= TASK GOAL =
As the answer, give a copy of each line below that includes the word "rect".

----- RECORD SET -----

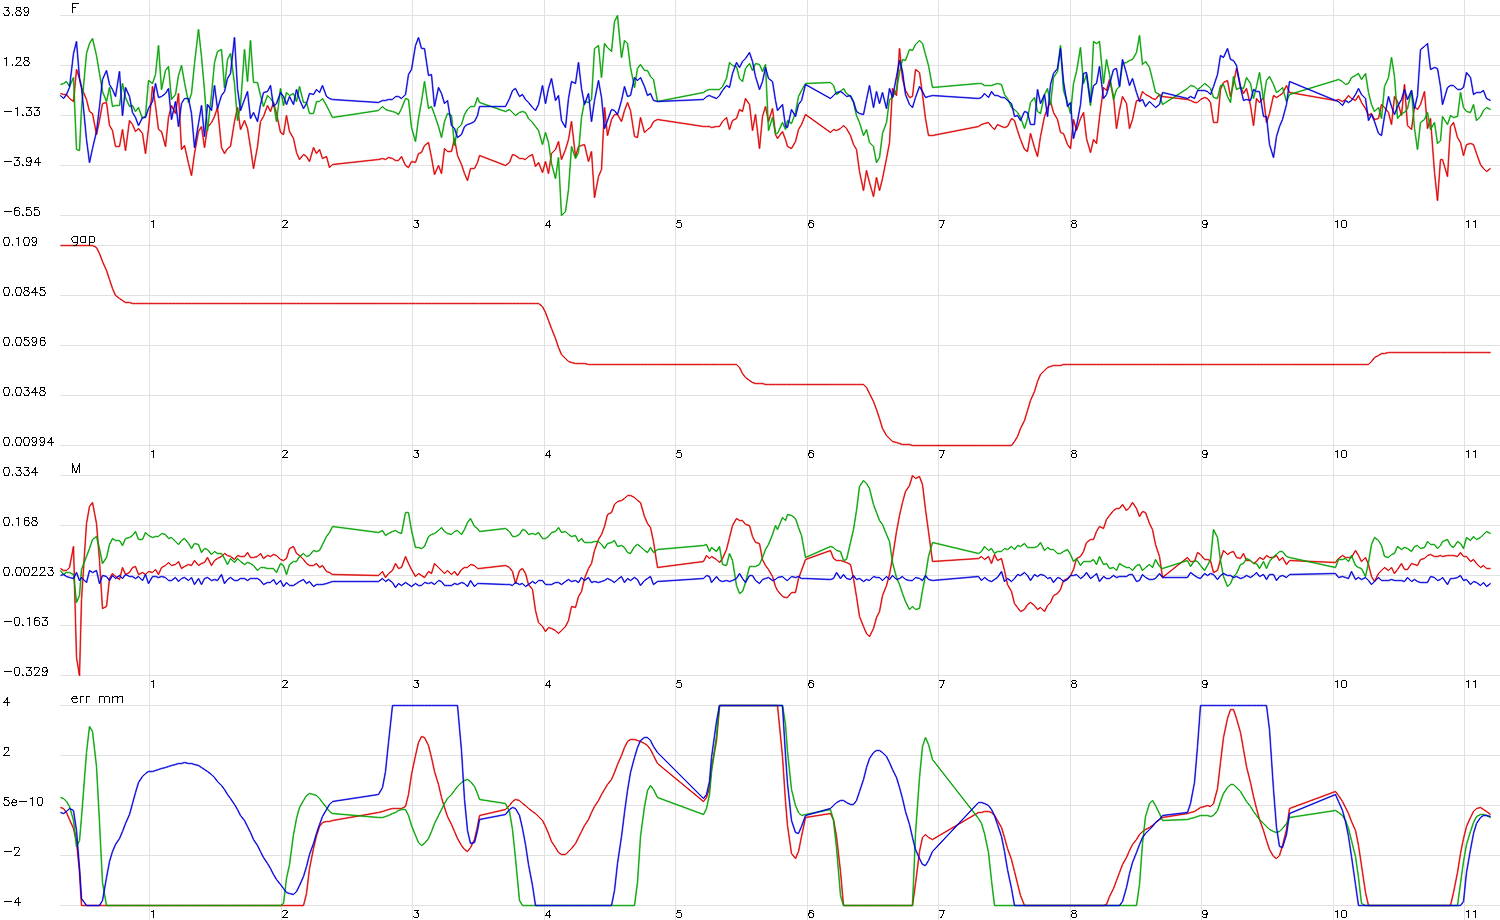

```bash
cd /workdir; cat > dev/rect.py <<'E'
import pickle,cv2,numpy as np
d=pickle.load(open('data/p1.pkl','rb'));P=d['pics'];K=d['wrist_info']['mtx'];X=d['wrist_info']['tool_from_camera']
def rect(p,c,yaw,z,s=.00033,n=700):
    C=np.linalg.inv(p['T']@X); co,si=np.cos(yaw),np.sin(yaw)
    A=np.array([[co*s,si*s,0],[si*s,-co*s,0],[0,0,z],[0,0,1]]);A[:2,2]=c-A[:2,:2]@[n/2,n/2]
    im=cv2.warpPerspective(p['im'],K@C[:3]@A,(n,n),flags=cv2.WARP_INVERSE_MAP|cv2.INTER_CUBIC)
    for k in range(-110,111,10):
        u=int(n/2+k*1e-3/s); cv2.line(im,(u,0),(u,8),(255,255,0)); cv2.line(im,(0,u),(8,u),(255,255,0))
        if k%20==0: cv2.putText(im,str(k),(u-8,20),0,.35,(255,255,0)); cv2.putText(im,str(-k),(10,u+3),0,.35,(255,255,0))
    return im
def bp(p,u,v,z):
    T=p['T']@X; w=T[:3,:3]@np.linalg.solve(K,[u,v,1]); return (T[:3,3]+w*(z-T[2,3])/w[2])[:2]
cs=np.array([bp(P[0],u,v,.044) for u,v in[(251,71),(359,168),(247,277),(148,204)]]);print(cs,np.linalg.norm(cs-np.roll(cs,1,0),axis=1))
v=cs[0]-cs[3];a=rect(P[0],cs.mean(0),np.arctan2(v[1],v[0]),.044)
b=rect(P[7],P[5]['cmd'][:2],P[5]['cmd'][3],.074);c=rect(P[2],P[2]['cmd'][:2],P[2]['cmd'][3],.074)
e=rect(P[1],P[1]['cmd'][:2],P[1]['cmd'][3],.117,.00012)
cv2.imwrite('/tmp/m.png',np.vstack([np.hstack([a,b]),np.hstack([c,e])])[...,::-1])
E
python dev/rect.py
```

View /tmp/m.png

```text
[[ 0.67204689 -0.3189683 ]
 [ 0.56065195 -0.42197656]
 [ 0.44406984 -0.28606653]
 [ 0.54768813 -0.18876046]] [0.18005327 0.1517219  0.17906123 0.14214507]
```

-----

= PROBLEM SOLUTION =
cd /workdir; cat > dev/rect.py <<'E'
def rect(p,c,yaw,z,s=.00033,n=700):
v=cs[0]-cs[3];a=rect(P[0],cs.mean(0),np.arctan2(v[1],v[0]),.044)
b=rect(P[7],P[5]['cmd'][:2],P[5]['cmd'][3],.074);c=rect(P[2],P[2]['cmd'][:2],P[2]['cmd'][3],.074)
e=rect(P[1],P[1]['cmd'][:2],P[1]['cmd'][3],.117,.00012)
python dev/rect.py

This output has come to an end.